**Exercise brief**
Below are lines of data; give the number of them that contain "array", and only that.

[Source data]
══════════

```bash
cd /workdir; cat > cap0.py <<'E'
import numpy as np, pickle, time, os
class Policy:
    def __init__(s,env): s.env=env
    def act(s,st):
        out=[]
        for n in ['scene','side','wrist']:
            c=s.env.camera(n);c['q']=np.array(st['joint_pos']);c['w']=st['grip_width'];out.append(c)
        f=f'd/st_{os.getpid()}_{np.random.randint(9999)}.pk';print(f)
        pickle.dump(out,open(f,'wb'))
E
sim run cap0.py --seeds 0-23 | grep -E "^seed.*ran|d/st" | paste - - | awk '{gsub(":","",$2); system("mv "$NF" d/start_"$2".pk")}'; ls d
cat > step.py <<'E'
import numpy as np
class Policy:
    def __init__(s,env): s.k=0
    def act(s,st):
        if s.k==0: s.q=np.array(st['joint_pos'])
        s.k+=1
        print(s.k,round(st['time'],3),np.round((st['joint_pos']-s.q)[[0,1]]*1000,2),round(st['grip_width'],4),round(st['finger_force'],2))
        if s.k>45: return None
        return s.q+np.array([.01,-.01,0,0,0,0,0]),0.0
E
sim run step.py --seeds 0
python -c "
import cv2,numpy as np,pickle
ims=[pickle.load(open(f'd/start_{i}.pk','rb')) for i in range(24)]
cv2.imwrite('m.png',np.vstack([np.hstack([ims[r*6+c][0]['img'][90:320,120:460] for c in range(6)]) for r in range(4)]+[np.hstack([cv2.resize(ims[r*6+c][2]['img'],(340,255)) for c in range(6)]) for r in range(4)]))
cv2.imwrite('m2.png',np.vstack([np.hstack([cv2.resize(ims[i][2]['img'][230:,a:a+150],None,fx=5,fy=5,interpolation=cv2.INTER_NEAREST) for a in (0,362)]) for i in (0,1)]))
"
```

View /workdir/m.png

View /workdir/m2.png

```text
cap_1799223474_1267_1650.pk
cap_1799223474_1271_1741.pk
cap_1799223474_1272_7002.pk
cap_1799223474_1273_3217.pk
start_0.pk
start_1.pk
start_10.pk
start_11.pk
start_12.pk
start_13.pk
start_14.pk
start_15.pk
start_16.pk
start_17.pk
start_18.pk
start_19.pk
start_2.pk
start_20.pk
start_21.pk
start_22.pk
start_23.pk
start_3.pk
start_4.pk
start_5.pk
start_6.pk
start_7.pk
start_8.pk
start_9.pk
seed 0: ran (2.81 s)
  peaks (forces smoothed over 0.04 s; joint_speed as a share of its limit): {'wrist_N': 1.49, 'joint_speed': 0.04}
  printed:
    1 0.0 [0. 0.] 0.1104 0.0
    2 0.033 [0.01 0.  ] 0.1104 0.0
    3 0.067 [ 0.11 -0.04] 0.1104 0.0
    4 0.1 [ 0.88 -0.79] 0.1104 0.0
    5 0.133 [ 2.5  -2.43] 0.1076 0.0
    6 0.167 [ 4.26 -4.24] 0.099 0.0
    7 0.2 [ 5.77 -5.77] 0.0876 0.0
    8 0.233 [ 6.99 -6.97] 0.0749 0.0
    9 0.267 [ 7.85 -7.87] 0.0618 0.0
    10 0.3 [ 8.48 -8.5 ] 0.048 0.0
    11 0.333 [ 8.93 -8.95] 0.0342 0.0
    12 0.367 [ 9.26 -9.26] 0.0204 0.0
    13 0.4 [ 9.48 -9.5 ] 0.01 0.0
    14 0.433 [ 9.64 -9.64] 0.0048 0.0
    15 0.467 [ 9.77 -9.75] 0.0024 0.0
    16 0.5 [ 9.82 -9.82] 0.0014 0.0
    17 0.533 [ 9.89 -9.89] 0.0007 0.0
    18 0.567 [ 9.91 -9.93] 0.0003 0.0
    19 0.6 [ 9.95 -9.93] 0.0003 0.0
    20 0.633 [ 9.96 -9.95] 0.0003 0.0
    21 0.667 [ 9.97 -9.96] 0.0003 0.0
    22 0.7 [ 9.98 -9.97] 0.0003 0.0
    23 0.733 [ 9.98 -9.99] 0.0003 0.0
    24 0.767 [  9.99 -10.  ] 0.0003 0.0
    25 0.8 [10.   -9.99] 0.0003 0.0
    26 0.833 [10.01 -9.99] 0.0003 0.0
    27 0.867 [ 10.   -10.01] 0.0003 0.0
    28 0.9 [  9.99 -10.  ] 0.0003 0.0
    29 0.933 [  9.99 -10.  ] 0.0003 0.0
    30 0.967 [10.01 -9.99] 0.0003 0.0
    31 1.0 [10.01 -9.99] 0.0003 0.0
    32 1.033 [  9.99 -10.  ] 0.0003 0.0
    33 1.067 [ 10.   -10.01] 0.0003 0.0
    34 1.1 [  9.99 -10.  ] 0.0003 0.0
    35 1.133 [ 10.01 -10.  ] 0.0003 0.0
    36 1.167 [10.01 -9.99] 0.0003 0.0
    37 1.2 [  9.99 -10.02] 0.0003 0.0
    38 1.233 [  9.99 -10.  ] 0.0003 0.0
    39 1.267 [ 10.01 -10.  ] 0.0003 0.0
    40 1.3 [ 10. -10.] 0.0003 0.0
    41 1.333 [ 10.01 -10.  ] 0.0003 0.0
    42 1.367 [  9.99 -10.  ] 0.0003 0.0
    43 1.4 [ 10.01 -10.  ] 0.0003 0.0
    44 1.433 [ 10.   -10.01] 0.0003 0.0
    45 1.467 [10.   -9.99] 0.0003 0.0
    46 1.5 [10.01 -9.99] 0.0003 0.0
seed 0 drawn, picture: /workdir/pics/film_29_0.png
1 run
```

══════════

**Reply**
3